Als een zelfstandig naamwoord met een klinker begint, moet je het mannelijke bezittelijk bijvoeglijk naamwoord gebruiken, zelfs als het zelfstandig naamwoord vrouwelijk is.

EX: mon ami (mijn mannelijke vriend) mon amie (mijn vrouwelijke vriend)

LES ADJECTIFS DÉMONSTRATIFS (AANWIJZENDE BIJVOEGLIJKE NAAMWOORDEN)

Aanwijzende bijvoeglijke naamwoorden worden gebruikt om een voorwerp specifiek aan te duiden als "dit" of "dat". Ze worden gebruikt in plaats van lidwoorden, maar ze moeten ook overeenkomen in geslacht en aantal met de zelfstandige naamwoorden die ze aanduiden.

mannelijk enkelvoud vrouwelijk enkelvoud mannelijk voor een klinker meervoud
ce cette cet ces

Ce tee-shirt est plus jolie que cette chemise.

Ces enfants sont vraiment pourris gâtés!

Je n’aime pas beaucoup cet appartement.

U kunt -ci of -là toevoegen aan het einde van een zelfstandig naamwoord dat een aanwijzend bijvoeglijk naamwoord gebruikt om onderscheid te maken tussen twee dezelfde (of gelijksoortige) zelfstandige naamwoorden.
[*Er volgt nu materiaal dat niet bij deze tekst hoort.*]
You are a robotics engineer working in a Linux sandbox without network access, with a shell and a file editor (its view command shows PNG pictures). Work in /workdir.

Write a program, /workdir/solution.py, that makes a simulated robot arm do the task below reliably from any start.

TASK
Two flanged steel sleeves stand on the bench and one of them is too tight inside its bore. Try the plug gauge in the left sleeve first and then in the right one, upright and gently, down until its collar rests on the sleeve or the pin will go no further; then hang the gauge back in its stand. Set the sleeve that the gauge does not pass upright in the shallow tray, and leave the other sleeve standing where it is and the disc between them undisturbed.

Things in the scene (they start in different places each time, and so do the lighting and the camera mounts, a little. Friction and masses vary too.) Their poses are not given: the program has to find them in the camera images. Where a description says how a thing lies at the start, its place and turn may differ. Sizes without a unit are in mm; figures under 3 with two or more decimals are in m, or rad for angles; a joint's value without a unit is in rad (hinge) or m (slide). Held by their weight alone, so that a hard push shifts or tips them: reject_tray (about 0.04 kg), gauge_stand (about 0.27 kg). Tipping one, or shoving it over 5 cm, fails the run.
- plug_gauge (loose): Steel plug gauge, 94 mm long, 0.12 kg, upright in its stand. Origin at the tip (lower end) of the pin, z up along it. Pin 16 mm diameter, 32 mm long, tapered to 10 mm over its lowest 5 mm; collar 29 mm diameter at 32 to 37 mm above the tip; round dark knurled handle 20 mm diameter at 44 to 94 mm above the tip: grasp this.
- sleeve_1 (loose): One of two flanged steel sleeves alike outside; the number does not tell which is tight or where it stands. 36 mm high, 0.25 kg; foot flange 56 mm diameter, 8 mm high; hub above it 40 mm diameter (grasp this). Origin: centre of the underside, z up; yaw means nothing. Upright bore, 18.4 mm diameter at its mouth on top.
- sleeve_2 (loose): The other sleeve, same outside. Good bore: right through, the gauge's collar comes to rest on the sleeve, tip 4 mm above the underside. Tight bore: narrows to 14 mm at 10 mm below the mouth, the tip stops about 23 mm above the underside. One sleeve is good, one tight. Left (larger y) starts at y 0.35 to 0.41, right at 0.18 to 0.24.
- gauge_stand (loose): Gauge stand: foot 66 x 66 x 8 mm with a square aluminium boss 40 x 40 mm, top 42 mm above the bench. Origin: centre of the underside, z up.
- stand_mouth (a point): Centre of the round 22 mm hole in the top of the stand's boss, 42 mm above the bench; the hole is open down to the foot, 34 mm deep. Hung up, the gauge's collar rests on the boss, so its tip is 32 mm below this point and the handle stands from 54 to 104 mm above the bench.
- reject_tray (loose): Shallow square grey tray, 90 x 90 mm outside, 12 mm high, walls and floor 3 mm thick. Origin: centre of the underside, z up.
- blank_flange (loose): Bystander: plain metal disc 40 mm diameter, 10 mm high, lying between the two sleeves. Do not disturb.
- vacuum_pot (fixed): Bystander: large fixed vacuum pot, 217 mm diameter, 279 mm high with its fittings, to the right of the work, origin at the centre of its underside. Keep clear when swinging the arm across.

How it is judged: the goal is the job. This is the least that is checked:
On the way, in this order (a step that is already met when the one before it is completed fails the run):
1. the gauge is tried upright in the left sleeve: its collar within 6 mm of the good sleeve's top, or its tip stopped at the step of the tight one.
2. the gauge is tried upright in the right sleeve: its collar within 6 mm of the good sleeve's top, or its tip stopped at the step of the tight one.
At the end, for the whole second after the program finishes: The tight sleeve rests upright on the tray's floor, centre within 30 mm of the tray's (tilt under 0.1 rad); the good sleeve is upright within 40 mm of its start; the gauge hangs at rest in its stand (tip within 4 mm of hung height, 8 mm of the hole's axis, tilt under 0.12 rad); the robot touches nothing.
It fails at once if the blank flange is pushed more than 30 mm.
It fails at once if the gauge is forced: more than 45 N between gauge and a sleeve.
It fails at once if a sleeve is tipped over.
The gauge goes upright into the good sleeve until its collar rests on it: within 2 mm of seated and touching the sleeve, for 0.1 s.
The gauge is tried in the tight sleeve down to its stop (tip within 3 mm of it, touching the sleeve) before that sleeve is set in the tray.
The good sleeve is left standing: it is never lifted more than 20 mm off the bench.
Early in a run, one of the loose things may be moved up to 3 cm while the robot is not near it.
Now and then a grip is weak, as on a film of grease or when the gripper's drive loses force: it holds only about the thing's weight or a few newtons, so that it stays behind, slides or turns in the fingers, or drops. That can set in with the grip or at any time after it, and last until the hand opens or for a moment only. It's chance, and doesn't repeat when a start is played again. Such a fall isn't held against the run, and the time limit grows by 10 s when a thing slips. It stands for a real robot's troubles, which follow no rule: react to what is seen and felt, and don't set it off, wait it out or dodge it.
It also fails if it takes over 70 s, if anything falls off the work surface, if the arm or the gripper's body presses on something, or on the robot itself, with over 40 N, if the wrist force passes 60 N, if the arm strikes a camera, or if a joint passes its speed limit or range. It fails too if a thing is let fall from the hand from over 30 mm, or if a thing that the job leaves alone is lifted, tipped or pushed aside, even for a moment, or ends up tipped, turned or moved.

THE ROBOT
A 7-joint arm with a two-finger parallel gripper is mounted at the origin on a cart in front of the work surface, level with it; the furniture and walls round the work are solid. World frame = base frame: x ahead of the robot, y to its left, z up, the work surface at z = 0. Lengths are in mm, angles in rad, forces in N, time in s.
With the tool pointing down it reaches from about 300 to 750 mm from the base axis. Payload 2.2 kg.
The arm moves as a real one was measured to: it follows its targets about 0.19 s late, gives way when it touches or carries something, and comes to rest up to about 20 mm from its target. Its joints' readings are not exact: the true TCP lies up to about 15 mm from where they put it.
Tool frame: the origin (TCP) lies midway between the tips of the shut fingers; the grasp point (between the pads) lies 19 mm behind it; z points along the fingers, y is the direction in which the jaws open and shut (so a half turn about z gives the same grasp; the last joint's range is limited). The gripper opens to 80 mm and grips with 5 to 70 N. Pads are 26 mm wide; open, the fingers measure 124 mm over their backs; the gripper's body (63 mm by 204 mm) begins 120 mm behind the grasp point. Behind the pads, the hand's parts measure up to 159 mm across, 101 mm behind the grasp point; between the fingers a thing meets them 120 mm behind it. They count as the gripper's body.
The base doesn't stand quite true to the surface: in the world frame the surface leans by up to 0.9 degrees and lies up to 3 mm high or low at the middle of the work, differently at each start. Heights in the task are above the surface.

Ze vertalen naar "hier" of "daar" en welke u gebruikt hangt af van de nabijheid van het voorwerp tot uw lichaam.

Préfères-tu ces sandales-ci ou ces sandales-là?
Heeft u liever deze sandalen (hier) of die (daar)?

Cette chaise-ci est plus confortable que cette chaise-là.
Deze stoel (hier) is comfortabeler dan die stoel (daar).

Je reste à cet hôtel-ci, pas cette maison-là.
Ik verblijf in dit hotel (hier), niet in dat huis (daar).